Между тем стемнело, и наступила ночь. Мы с Кариной сидим впотемках внизу, в гостиной. Я – на маленьком кожаном диванчике оранжевого цвета, купленном в ИКЕА, хотя так не скажешь, пока не встретишь такой же, но бордовый, черный или коричневый у друзей – одного, второго, третьего… Карина сидит на полу, на подушке. Время от времени она сжимает и теребит один из уголков подушки, поигрывая с ним, или принимается ее взбивать, словно готовя постель для куклы. Сейчас, записав все это, я, возможно, придаю сказанным ею фразам присущий мне ритм, тон и построение. Я вспоминаю наш с ней разговор, но передаю его своими словами, поскольку, когда мы рассказываем о том, что нас окружает, мы всегда говорим своим языком, смотря на все своими глазами, по-своему осмысливая. Нам думается, что мы беспристрастны, испытывая единственно возможные чувства, которые, тем не менее, никогда не перестают быть нашими и только нашими, отличными от чувств других людей. Карина говорит более отрывисто, скупыми, короткими фразами, у нее гораздо меньше сомнений. Иногда ее тон становится саркастическим и таким чужим для меня, что я просто неспособен его передать. Она говорит решительно, безапелляционно, часто повторяясь, будто предвидя, что ей возразят, и слова, сказанные ей, становятся резкими. Постепенно голос Карины звучит все глуше. Я сказал бы, что по мере того, как в комнате меркнет свет, затихает и голос, словно приспосабливаясь к полумраку. Я боюсь, что когда наступит кромешная тьма, он умолкнет совсем. Между нами устанавливается атмосфера доверительной близости, и у меня возникает желание бросить вторую подушку на пол, сесть рядом с Кариной, положив голову ей на колени и продолжая слушать историю ее сестры.
- Поскольку, вопреки тому, что я сказала маме, чтобы успокоить ее, время шло, а Клара не возвращалась (речь идет скорее о неделях, нежели о месяцах), я все больше тревожилась. Из разговоров наших общих знакомых я узнавала о ней, следила за ней издали, иногда подходила, увидев ее сидящей на грязном одеяле или просящей денег у прохожих. Она не протягивала руку, как нищие с карикатур, а приветливо улыбалась, как панк-шутник, играючи просящий деньги ради прикола. Но своей приветливостью она обычно не добивалась того, чтобы ей дали динеро, сигарету, или хотя бы задержались. Наоборот, люди ускоряли шаг, словно испугавшись чего-то в этой девушке, почти что ребенке, в этом темном ангеле, заставлявшем их увидеть ту сторону бытия, которую почти никто не хотел познавать.

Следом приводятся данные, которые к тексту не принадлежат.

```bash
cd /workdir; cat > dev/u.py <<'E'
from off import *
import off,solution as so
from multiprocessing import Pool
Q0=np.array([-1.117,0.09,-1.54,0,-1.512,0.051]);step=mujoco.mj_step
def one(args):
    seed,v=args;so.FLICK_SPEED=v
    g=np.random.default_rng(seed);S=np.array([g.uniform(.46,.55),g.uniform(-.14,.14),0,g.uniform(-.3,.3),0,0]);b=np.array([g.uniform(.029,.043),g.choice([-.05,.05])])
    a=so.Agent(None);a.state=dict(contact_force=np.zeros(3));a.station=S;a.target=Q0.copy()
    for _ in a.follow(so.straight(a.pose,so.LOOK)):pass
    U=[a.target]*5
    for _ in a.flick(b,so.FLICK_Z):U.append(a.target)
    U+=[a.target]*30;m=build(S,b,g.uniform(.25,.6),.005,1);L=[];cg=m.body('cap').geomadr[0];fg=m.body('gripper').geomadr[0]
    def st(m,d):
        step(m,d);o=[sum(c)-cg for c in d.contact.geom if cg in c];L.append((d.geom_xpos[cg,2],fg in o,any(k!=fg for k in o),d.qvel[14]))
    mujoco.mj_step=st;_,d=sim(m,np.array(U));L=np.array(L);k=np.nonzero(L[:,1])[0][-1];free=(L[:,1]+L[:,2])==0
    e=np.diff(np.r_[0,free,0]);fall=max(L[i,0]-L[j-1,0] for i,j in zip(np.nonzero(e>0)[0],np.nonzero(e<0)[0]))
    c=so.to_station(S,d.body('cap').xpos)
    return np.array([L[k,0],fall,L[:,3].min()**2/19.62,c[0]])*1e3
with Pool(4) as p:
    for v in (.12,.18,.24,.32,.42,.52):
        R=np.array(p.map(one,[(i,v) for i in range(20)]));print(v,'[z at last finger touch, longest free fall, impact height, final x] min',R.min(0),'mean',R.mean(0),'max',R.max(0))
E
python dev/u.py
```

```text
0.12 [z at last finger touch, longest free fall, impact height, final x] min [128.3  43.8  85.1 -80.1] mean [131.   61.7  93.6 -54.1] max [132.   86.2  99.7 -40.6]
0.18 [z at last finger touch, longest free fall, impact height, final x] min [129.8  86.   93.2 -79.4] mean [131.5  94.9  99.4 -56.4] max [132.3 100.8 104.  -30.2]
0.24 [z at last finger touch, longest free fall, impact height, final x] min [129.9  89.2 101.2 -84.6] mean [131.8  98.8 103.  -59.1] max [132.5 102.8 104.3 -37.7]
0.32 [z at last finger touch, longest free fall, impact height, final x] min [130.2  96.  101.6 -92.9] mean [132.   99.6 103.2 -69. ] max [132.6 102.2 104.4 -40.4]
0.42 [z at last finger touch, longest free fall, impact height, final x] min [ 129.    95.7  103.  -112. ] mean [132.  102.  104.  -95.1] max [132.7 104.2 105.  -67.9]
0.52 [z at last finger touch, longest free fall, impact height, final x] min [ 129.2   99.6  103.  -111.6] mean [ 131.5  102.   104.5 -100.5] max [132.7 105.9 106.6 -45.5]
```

Особенно мне нравилось наблюдать за ней исподтишка, когда она играла с собаками, резвилась, носясь с ними по площади, подзывая их, прыгая и кувыркаясь. И тогда я снова встречалась с той Кларой, которую знала. В эти минуты она разрушала покрывавшую ее коросту черствости и бессердечия, чтобы выйти к свету и раскрыть передо мной ту веселую, жизнерадостную, ребячливую сестренку, полную мечтаний, которую мне хотелось защитить. Но потом она садилась, закуривала сигарету, надевала наушники и скрывалась в том мрачном мире, который она возводила, чтобы впоследствии жить в нем.
Когда я убедилась в том, что Клара сама и не собиралась возвращаться, я отправилась на площадь, но не следить за ней, а поговорить. Тебе я признаюсь, что не решилась пойти в дом, по моим предчувствиям, занятый всяким сбродом – мелкими продавцами наркоты, сломленными, язвительными людьми. Я предпочла отыскать ее на открытой площади, там, где она обычно сидела с пятидесятилетним панком. Клара просила деньги, когда я подошла к ней. И вот тогда она протянула ко мне руку ладонью вверх, словно желая показать мне этим жестом, что нас не связывали никакие узы, что я была еще одна прохожая. А может быть, она сделала это потому, что вдруг почувствовала себя неудобно в своей роли и выходила из нее, преувеличенно-фальшиво шутя. Я схватила руку сестры, которая была ее защитой и границей, обняла и поцеловала Клару.
- Пойдем, я угощу тебя пивом, – сказала я сестре.
- Лучше дала бы сто песет, – не очень уверенно возразила она, но направилась за мной на веранду бара, сделав знак своему приятелю и показывая, куда мы пошли. Тот не отозвался.